Hace falta reforzar nuestras leyes contra todas las formas de violencia machista y dotarnos de recursos efectivos contra la violencia sexual; como llevamos años diciendo, la violencia sexual es una forma de violencia machista que debe estar contemplada en nuestras legislaciones. Pero, más allá de las leyes, el feminismo hace tiempo que ha defendido la existencia de protocolos contra el acoso en al ámbito laboral y otros espacios colectivos. La consciencia de los abusos y agresiones sexuales como un problema social, especialmente agudo en determinados espacios sociales y sectores profesionales, debe servir para sacar a la luz la responsabilidad de quienes pueden poner en marcha mecanismos justos, proporcionados, cuidadosos y garantistas con ambas partes para hacer frente a estas situaciones.
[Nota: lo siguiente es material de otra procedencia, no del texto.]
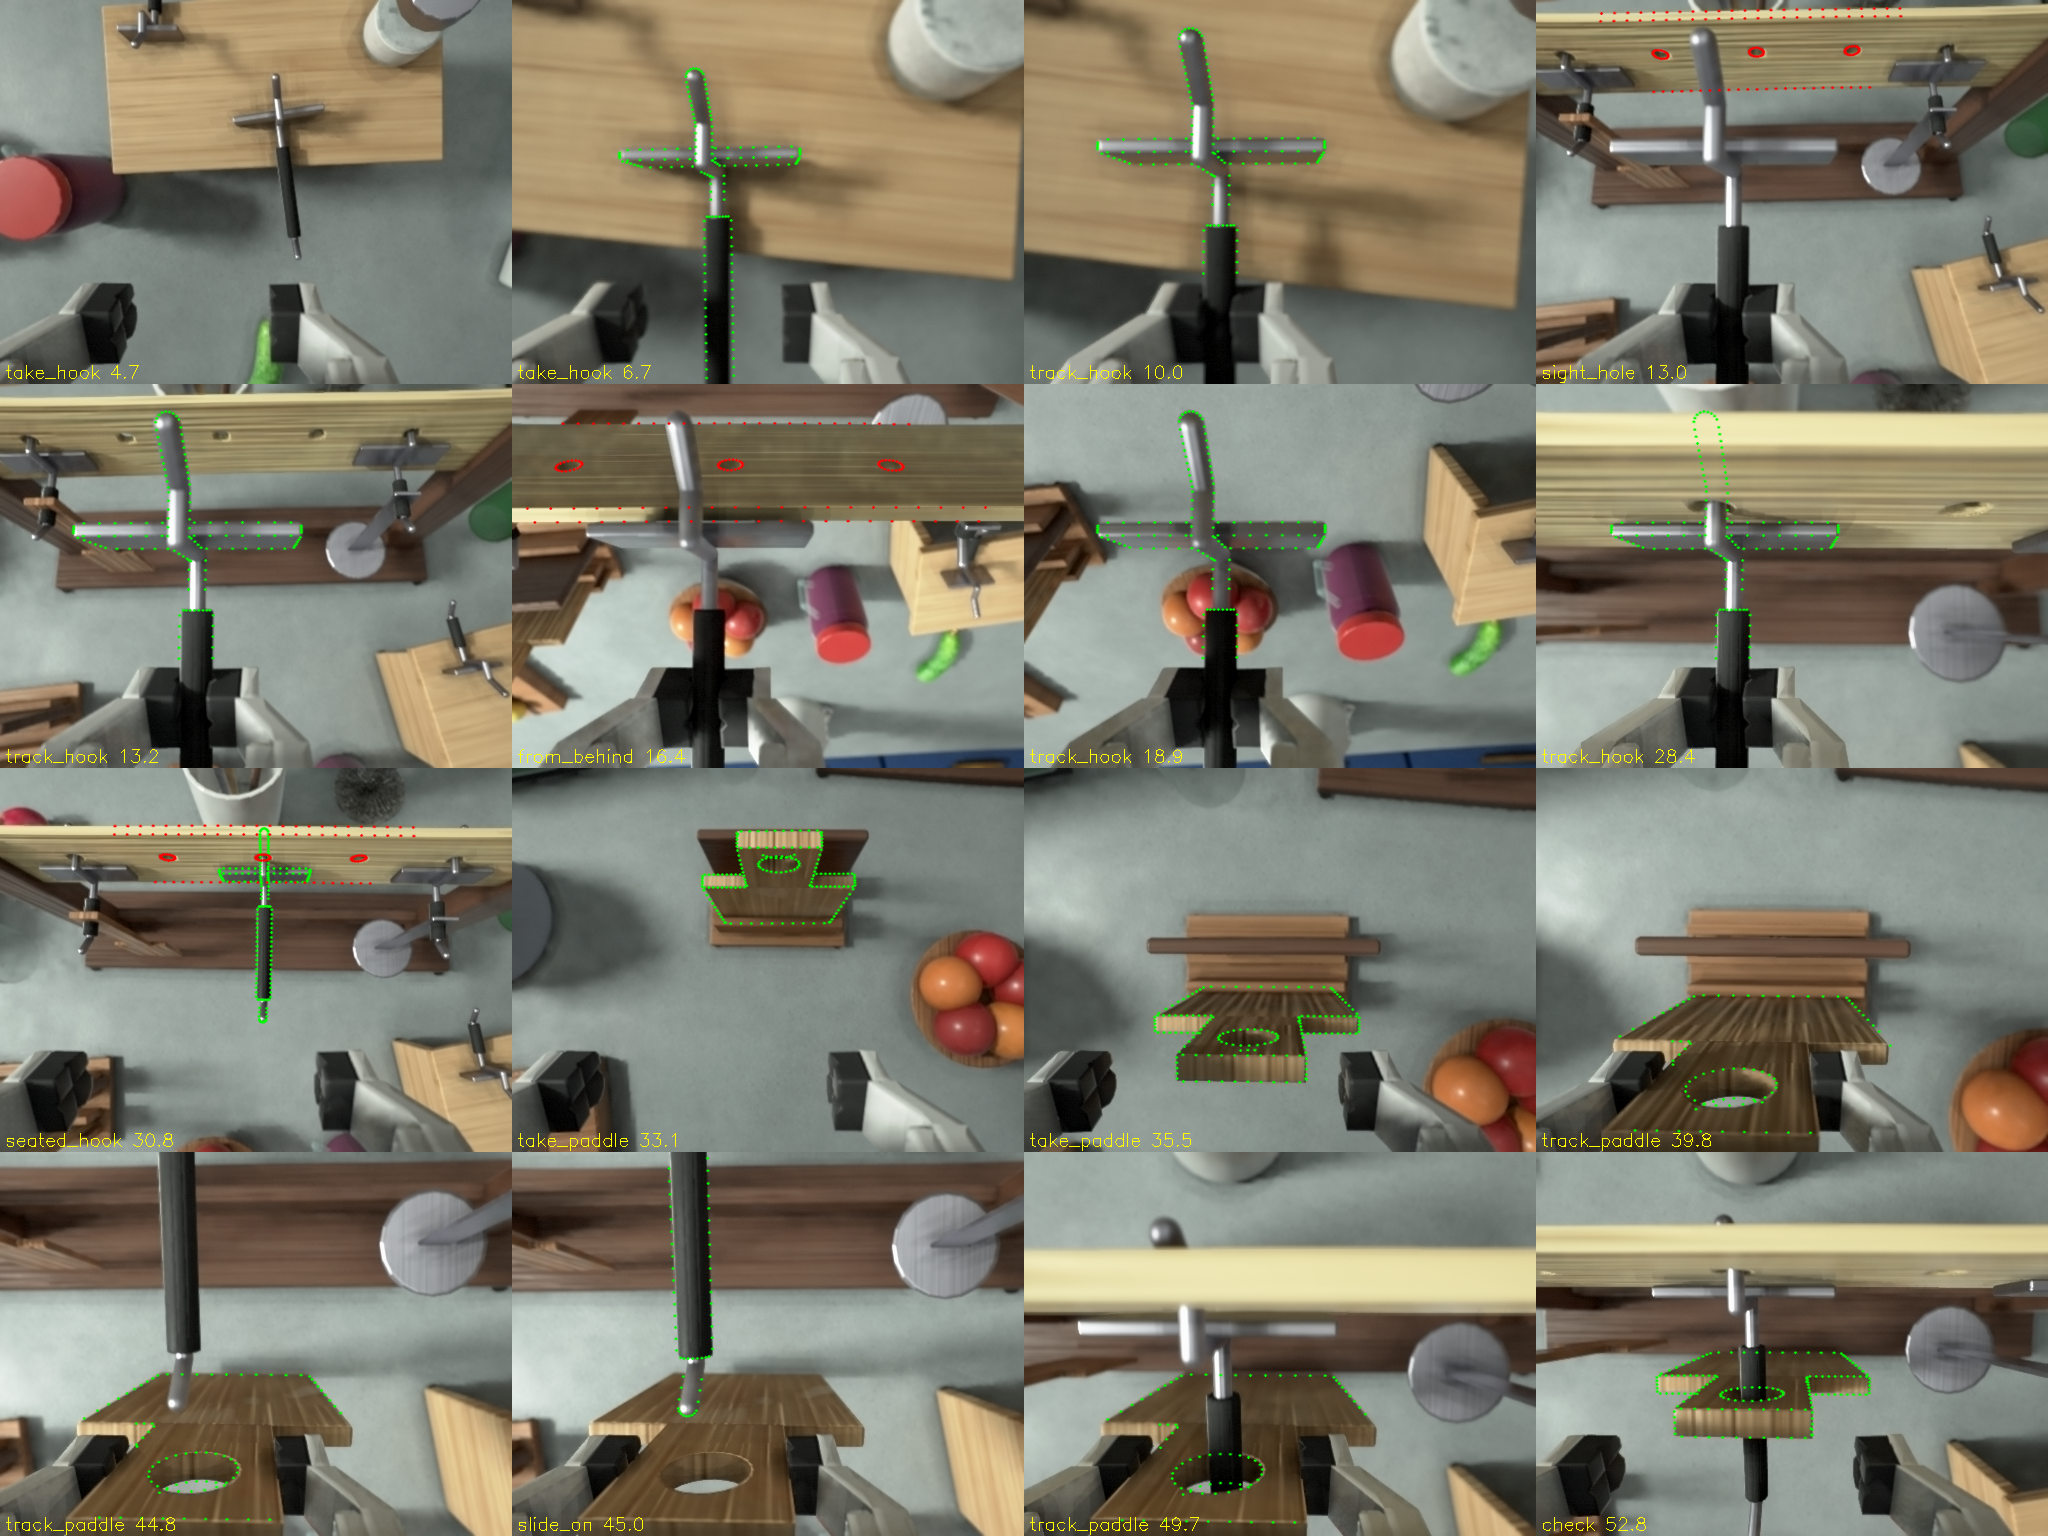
Es fácilmente comprensible que, por ejemplo, para que un funcionario pueda denunciar la corrupción deben existir procedimientos y protocolos específicos que le protejan para contrarrestar las presiones e inercias que tendría en contra en su espacio de trabajo. Por la misma razón, y porque el acoso sexual es colectivamente encubierto y respaldado, es preciso poner en marcha mecanismos para que las mujeres puedan denunciar el abuso de poder de sus compañeros o jefes. Necesitamos herramientas que contrarresten las poderosísimas dinámicas por las que el poder está de parte de los agresores y los costes de denunciar recaen en las víctimas. Y por eso, el feminismo ha puesto sobre la mesa, hace ya bastante tiempo, la necesidad de que allí donde haya relaciones de poder –por ejemplo en el mundo del cine, en las empresas, en las organizaciones y, desde luego, en los partidos políticos--, existan mecanismos y protocolos reglados para abordar las situaciones de acoso sexual, para evitar que ocurran y para tratarlas del modo más justo y cuidadoso.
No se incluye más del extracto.